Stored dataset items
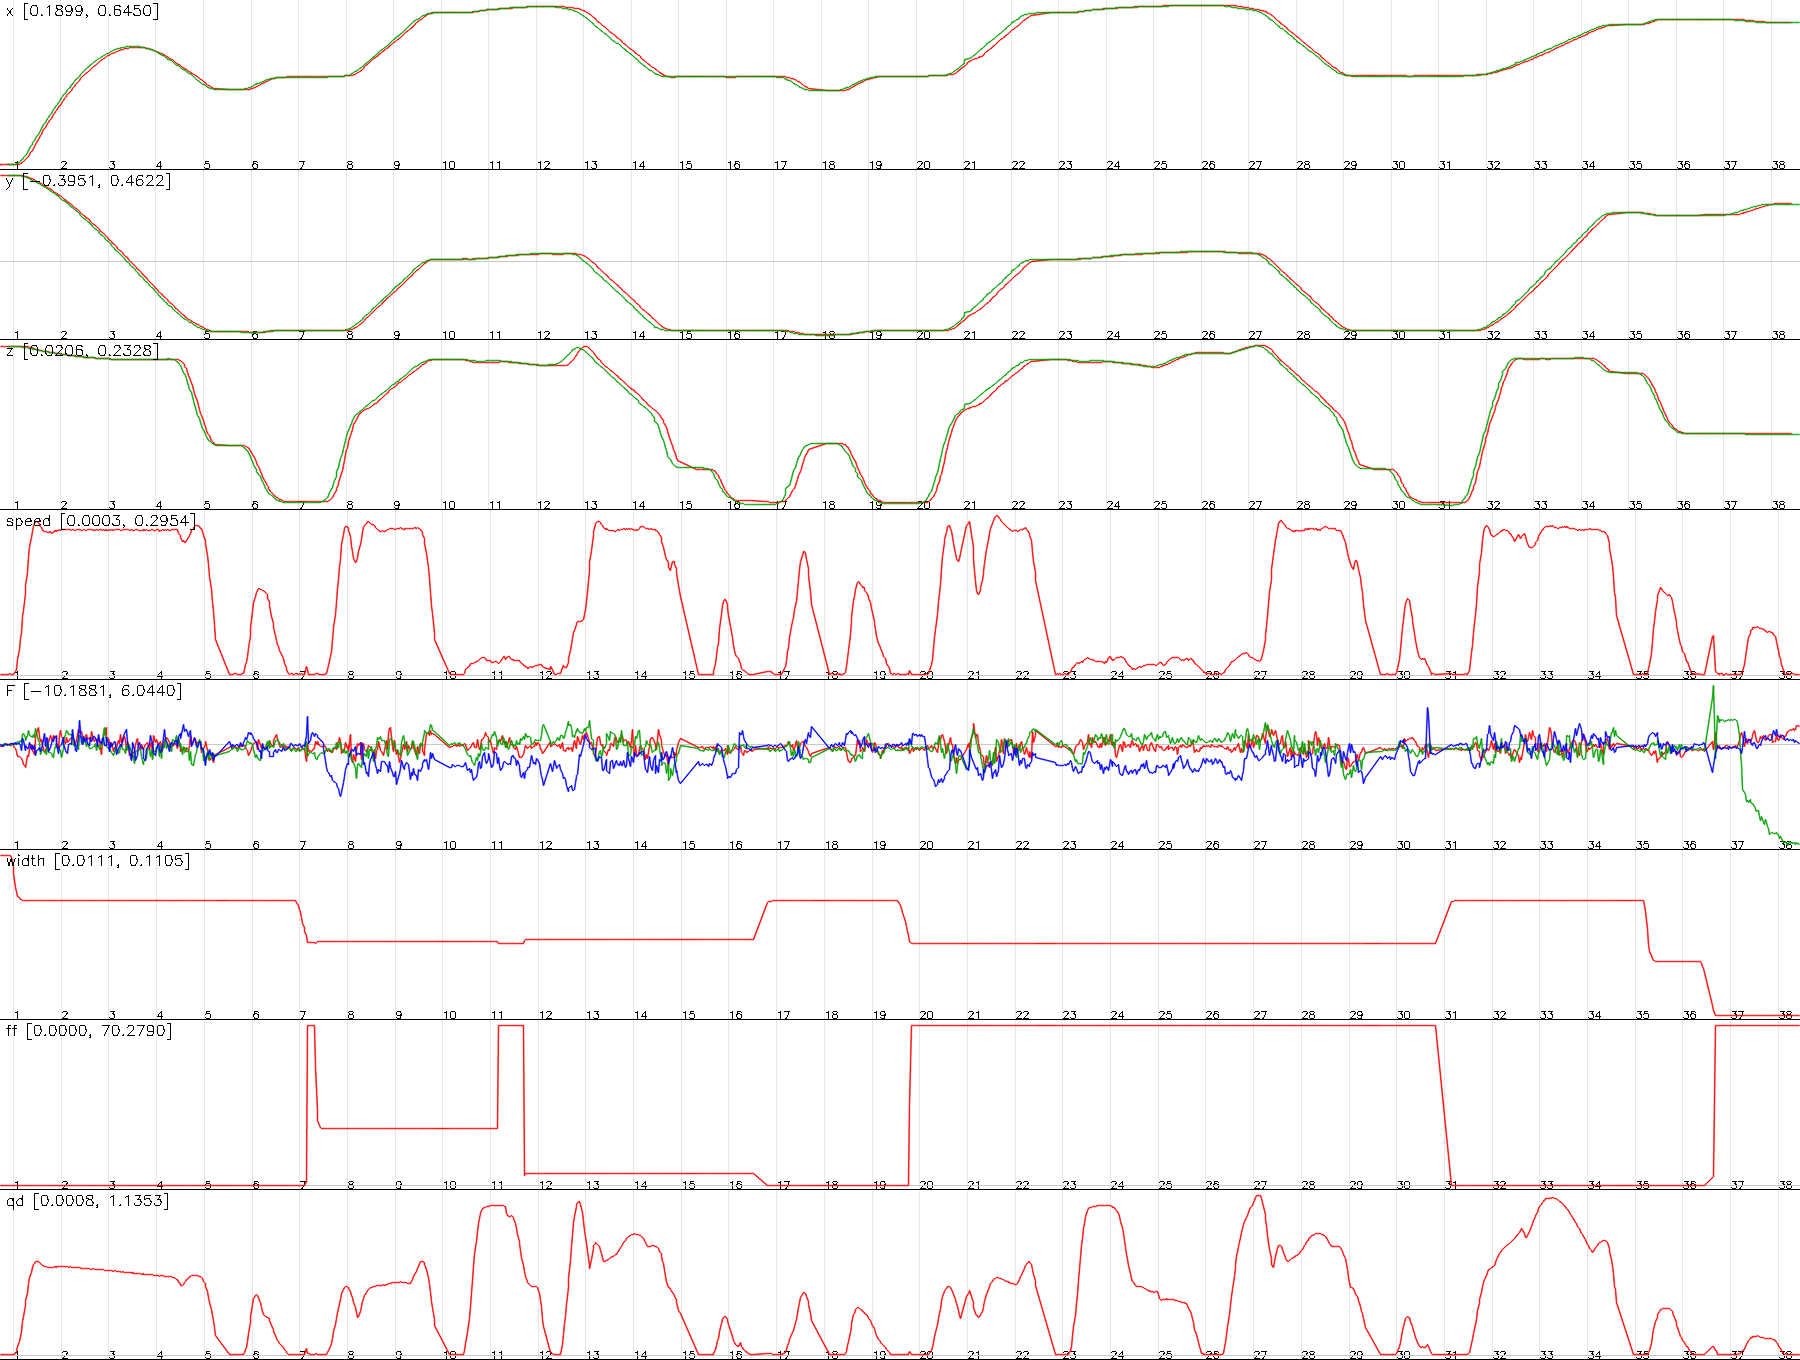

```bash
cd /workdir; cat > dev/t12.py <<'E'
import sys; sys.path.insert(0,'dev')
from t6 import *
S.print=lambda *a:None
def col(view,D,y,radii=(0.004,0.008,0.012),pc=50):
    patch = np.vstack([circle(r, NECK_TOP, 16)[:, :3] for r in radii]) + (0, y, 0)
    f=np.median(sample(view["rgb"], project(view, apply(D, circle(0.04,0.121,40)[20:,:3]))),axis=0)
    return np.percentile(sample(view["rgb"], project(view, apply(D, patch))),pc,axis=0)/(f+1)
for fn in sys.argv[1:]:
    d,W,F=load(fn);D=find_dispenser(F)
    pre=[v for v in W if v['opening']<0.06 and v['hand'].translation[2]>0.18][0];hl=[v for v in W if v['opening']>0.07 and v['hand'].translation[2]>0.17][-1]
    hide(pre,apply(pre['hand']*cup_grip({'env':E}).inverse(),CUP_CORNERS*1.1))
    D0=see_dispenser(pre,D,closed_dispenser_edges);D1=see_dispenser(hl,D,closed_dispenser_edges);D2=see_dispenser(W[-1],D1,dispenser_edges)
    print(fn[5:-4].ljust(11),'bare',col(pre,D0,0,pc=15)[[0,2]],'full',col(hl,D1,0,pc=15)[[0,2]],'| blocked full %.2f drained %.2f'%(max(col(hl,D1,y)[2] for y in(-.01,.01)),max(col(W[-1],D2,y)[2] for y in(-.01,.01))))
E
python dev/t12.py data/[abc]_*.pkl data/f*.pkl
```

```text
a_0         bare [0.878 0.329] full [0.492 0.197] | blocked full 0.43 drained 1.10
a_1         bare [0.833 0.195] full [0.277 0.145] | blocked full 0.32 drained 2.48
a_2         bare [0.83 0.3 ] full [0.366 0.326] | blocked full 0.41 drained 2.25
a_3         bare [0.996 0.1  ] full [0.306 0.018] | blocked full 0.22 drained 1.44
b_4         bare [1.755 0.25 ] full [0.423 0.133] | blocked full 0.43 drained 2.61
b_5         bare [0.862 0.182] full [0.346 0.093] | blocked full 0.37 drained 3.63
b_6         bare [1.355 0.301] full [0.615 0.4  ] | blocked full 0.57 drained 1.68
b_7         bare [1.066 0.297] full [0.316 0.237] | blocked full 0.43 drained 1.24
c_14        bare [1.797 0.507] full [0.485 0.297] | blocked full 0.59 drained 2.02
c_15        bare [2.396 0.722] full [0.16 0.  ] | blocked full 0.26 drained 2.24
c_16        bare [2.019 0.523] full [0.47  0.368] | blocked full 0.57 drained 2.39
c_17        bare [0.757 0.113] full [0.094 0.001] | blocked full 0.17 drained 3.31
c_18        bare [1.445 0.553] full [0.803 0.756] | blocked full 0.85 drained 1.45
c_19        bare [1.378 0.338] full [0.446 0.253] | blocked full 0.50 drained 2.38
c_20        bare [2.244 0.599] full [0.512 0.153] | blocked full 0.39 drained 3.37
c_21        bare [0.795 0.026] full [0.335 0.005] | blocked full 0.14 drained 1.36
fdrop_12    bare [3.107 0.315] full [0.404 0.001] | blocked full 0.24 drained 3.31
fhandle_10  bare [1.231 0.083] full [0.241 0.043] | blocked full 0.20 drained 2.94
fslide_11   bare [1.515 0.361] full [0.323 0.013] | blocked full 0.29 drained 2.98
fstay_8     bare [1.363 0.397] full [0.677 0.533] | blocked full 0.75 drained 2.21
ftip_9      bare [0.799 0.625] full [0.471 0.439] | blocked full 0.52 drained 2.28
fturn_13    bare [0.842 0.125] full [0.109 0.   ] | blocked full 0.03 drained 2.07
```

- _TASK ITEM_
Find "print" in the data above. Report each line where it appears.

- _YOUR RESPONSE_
S.print=lambda *a:None
    print(fn[5:-4].ljust(11),'bare',col(pre,D0,0,pc=15)[[0,2]],'full',col(hl,D1,0,pc=15)[[0,2]],'| blocked full %.2f drained %.2f'%(max(col(hl,D1,y)[2] for y in(-.01,.01)),max(col(W[-1],D2,y)[2] for y in(-.01,.01))))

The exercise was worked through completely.